Greta LaFleur, an Associate Professor of American Studies at Yale who identifies as ‘queer' and a self-described “angry homosexual” on Twitter, has offered a take on the Pete and Chasten Buttigieg TIME magazine cover in the Los Angeles Review of Books.
Writes LaFleur: “This photo also tells a profound story about whiteness, above and beyond the fact that almost everything in this photo is, itself, white. It's such an all-consuming aesthetic, here, that it practically resists interpretation; like the generically familiar (to me, a white person) porch, the cover photo claims that there's nothing to see, because we already know what it is. We have seen this image, we know this couple, ‘we' should be comfortable. My ‘we' is particular to me, but then again, I am more or less exactly who this photo is aimed at. As a queer person, I also notice the quasi-uniform-like aesthetic of Pete and Chasten — I wondered, for a second, if they were actually wearing the same pair of pants — marveling for a moment at the sartorial doppel-banging that at first seems to claim center stage in this photo, before realizing that, instead, there's actually no sex at center stage, here.
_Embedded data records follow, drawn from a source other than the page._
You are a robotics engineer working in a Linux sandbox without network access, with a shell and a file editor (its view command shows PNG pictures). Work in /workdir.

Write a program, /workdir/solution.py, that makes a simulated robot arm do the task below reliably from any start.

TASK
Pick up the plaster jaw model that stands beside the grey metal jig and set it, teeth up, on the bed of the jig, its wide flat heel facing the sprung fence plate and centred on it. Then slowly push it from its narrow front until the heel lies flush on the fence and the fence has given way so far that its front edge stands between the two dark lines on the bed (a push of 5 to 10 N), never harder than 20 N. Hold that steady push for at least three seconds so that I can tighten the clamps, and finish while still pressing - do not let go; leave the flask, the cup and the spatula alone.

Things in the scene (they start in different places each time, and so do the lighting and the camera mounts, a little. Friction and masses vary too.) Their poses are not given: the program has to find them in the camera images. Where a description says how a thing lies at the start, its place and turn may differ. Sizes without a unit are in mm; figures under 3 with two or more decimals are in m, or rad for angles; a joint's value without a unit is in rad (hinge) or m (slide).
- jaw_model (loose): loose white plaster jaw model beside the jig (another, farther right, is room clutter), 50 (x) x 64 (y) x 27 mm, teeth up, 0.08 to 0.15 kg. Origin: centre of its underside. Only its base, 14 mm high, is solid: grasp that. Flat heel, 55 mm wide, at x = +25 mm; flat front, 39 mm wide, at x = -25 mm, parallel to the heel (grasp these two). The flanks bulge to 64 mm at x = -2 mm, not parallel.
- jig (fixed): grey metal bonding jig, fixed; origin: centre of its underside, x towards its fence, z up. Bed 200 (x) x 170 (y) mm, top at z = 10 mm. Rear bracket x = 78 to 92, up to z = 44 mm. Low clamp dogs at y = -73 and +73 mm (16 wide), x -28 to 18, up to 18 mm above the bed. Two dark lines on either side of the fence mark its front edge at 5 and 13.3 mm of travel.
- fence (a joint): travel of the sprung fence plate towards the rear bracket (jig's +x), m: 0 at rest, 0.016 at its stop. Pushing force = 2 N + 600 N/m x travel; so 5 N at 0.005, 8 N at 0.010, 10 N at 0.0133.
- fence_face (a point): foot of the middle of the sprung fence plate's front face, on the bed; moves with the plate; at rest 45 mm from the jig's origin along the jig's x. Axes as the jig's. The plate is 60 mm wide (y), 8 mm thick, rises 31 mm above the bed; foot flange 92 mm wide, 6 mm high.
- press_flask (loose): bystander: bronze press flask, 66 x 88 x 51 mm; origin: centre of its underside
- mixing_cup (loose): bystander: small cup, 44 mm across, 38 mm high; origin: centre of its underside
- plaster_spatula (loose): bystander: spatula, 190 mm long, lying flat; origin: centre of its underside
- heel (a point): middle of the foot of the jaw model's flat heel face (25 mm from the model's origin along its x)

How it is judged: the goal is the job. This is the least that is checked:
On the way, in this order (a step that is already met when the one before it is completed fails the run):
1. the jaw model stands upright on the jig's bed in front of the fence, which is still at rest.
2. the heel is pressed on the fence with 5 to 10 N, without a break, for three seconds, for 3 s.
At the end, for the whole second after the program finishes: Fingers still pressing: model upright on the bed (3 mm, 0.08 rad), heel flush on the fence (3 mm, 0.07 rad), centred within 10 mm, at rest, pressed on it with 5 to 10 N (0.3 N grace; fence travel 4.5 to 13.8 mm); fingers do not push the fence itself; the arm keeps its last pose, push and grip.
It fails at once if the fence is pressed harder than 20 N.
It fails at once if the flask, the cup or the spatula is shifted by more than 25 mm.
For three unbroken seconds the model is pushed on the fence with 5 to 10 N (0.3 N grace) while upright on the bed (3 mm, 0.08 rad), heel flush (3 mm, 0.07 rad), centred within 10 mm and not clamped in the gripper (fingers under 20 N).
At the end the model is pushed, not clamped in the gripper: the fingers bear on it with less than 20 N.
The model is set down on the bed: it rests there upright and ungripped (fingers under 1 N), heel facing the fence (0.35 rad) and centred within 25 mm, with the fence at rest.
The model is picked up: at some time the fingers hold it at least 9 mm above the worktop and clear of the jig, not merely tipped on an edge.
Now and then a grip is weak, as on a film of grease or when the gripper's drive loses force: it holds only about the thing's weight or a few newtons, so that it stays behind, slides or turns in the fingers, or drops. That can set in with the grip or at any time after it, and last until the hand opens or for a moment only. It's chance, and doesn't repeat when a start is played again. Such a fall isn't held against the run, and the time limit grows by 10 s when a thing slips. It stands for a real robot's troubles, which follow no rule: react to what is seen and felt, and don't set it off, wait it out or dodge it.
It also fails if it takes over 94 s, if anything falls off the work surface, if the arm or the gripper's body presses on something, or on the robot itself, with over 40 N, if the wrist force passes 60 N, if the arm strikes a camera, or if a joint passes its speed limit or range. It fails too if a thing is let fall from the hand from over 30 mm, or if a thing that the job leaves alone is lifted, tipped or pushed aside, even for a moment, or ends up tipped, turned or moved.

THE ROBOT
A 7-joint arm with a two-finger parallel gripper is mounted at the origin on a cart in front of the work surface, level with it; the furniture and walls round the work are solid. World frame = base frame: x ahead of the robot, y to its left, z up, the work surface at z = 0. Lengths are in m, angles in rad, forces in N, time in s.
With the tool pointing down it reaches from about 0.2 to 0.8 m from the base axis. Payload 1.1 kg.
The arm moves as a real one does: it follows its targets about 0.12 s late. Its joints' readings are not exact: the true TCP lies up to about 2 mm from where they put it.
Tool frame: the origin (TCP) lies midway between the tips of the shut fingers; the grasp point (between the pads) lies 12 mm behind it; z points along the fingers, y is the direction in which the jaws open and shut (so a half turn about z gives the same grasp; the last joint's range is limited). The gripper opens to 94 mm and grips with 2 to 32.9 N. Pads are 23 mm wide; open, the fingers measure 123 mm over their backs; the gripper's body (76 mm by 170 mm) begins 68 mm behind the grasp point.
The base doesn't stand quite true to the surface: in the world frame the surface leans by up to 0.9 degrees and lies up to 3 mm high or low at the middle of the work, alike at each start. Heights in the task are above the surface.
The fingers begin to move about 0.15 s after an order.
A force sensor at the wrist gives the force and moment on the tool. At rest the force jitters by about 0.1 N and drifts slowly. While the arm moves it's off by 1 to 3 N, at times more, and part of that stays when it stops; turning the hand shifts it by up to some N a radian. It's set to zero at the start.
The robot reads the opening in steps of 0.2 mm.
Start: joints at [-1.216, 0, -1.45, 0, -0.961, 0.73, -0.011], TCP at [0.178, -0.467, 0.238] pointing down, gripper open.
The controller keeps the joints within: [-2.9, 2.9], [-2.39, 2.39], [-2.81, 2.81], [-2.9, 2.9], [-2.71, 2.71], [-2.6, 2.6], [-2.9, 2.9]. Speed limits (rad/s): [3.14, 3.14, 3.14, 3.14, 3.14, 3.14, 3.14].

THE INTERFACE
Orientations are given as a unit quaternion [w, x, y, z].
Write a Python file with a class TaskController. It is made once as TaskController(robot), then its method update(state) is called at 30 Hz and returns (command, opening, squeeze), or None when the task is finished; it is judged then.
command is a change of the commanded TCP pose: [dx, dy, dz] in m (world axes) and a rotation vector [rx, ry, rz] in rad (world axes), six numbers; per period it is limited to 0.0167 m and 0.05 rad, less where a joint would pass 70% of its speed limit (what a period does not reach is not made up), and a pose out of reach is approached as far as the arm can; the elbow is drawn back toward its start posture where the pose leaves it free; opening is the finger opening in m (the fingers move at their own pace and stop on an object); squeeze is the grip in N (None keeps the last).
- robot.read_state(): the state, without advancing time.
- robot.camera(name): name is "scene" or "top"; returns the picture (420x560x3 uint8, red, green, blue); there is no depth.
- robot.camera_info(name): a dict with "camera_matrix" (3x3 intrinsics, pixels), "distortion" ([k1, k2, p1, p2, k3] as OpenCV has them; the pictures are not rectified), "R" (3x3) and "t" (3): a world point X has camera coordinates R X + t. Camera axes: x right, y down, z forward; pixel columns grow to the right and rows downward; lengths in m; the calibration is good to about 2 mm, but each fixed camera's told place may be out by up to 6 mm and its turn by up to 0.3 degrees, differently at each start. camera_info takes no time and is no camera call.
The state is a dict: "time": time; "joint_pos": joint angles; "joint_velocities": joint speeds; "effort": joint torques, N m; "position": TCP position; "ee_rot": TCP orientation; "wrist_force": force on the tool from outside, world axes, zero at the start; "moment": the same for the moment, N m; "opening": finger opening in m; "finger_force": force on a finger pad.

And that is part of the point.”
LaFleur argues of the “structural power” image: “one of its defining features is its heterosexuality. It's offering us the promise that our first gay first family might actually be a straight one.”
She goes on to argue that the image co-opts an idea of “family” usually reserved for conservatives as the “antidote to the homosexual” and asks, “is this homonormativity? Or just heterosexuality? If straight people can be queer — as so many of them seem so impatient to explain to me — can't gay people also be straight?”
The Buttigieg's clothing, the tulips, the porch, everything in the photo, “the awkwardly minimal touching that invokes the most uncomfortable, unfamiliar, culturally-heterosexual embrace any of us have ever received — offers a vision of heterosexuality without straight people,” LaFleur adds.
LaFleur notes that Pete and Chasten, despite their “heterosexual” coding, will probably face an extreme amount of homophobia and argues that “heterosexuality has become portable” – its latest incarnation, apparently, in this image. And it's a heterosexuality that doesn't include women.